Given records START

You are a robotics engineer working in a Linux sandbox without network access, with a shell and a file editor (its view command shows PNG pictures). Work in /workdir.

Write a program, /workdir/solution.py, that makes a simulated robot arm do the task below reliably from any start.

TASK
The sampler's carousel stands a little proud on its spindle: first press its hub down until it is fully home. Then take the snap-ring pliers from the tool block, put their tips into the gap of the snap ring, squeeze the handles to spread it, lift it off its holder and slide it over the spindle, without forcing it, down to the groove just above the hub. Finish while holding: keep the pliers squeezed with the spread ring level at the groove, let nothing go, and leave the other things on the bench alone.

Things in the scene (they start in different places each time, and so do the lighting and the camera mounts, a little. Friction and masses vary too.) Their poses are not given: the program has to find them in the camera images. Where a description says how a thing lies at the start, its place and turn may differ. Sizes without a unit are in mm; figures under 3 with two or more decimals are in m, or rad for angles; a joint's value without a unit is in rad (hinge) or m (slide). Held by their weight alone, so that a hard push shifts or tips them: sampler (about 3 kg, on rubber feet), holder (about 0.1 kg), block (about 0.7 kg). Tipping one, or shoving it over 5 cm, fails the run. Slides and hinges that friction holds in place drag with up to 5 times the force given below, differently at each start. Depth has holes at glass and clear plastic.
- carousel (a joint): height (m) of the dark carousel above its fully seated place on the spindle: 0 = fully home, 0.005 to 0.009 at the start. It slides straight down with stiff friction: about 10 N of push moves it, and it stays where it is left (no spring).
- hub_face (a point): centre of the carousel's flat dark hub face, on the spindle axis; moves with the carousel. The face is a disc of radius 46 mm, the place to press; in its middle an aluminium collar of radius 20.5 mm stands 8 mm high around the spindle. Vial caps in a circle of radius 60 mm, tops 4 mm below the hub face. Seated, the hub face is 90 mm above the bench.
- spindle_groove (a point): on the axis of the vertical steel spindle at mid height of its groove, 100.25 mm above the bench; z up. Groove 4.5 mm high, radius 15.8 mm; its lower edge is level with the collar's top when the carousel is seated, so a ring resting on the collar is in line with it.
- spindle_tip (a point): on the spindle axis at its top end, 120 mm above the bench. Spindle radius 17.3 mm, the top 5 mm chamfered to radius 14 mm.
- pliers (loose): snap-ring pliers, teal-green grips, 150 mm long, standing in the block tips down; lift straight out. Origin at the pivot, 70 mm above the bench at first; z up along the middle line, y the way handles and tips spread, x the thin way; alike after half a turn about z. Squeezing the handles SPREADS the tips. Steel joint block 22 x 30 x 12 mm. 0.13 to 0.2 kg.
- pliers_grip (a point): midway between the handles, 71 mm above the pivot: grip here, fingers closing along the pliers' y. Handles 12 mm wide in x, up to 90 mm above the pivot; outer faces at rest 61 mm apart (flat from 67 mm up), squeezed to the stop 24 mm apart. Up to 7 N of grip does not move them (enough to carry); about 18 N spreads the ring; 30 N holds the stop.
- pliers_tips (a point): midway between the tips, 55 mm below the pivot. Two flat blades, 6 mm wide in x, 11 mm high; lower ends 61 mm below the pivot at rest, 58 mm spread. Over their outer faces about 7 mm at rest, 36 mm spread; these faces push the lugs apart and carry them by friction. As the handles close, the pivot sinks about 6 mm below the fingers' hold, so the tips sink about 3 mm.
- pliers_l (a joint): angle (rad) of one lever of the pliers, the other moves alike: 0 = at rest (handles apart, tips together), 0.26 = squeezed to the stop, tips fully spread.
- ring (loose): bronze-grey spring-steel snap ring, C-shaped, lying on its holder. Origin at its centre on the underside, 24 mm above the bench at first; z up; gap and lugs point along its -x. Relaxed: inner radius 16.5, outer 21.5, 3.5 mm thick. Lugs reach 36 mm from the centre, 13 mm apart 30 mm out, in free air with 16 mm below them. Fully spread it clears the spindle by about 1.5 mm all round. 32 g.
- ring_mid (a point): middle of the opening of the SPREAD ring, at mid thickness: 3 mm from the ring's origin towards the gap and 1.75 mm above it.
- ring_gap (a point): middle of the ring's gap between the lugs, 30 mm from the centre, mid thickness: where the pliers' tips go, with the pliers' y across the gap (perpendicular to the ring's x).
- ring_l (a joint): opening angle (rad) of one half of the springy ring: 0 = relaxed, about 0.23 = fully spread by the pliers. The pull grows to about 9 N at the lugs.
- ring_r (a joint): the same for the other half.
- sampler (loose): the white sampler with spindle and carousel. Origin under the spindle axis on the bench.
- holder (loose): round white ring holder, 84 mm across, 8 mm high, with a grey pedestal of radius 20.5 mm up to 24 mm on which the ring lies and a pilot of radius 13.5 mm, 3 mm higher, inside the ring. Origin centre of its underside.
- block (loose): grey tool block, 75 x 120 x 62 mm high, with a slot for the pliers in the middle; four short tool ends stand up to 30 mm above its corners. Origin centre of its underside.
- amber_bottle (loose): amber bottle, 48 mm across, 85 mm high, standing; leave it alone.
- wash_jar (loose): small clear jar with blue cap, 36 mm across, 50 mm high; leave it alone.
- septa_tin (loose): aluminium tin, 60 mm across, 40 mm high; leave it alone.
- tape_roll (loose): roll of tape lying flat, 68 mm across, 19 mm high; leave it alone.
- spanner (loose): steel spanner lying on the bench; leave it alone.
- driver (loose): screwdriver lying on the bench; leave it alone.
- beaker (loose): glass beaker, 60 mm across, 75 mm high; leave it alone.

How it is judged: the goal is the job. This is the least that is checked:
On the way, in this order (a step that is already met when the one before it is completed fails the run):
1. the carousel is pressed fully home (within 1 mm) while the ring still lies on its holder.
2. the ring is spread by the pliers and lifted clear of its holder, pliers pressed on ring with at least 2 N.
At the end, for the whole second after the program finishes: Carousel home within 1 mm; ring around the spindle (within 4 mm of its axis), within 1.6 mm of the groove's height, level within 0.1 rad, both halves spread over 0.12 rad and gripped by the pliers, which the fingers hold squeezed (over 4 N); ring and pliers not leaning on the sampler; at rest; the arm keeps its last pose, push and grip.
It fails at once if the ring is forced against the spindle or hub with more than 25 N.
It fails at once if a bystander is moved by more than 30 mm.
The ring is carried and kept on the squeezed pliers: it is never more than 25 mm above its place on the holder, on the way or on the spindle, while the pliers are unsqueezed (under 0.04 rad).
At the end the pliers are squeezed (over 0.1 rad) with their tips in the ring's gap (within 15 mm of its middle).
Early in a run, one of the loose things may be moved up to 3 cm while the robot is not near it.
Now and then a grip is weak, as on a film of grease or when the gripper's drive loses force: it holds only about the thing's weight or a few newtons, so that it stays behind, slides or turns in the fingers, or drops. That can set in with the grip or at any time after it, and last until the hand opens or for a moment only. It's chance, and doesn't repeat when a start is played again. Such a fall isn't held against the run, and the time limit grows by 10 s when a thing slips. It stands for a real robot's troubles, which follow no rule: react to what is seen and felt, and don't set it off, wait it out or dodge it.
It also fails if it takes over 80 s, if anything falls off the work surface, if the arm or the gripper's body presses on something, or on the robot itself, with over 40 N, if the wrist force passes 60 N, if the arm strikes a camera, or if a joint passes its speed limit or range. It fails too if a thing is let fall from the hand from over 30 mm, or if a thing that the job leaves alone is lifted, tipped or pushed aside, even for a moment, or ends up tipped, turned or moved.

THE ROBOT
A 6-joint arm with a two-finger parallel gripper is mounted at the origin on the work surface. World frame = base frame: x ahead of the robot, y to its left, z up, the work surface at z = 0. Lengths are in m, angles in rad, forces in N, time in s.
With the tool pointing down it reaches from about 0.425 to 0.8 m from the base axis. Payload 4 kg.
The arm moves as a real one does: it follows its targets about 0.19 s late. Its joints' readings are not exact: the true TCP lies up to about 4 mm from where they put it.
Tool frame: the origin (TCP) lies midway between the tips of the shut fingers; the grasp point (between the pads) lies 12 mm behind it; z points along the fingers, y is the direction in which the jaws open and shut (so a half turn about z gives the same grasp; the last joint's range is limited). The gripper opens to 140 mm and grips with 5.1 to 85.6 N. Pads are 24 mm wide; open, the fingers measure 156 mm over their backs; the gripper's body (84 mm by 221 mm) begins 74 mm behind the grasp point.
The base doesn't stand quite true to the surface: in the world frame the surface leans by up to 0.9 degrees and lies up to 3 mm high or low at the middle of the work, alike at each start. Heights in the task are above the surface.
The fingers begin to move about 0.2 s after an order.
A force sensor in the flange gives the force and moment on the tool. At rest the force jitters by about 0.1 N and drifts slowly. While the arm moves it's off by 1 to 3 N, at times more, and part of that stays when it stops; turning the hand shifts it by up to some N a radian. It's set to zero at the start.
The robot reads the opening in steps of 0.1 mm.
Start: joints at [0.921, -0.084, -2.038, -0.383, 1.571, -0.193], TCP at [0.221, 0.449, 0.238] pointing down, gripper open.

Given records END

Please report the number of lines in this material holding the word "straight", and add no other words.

2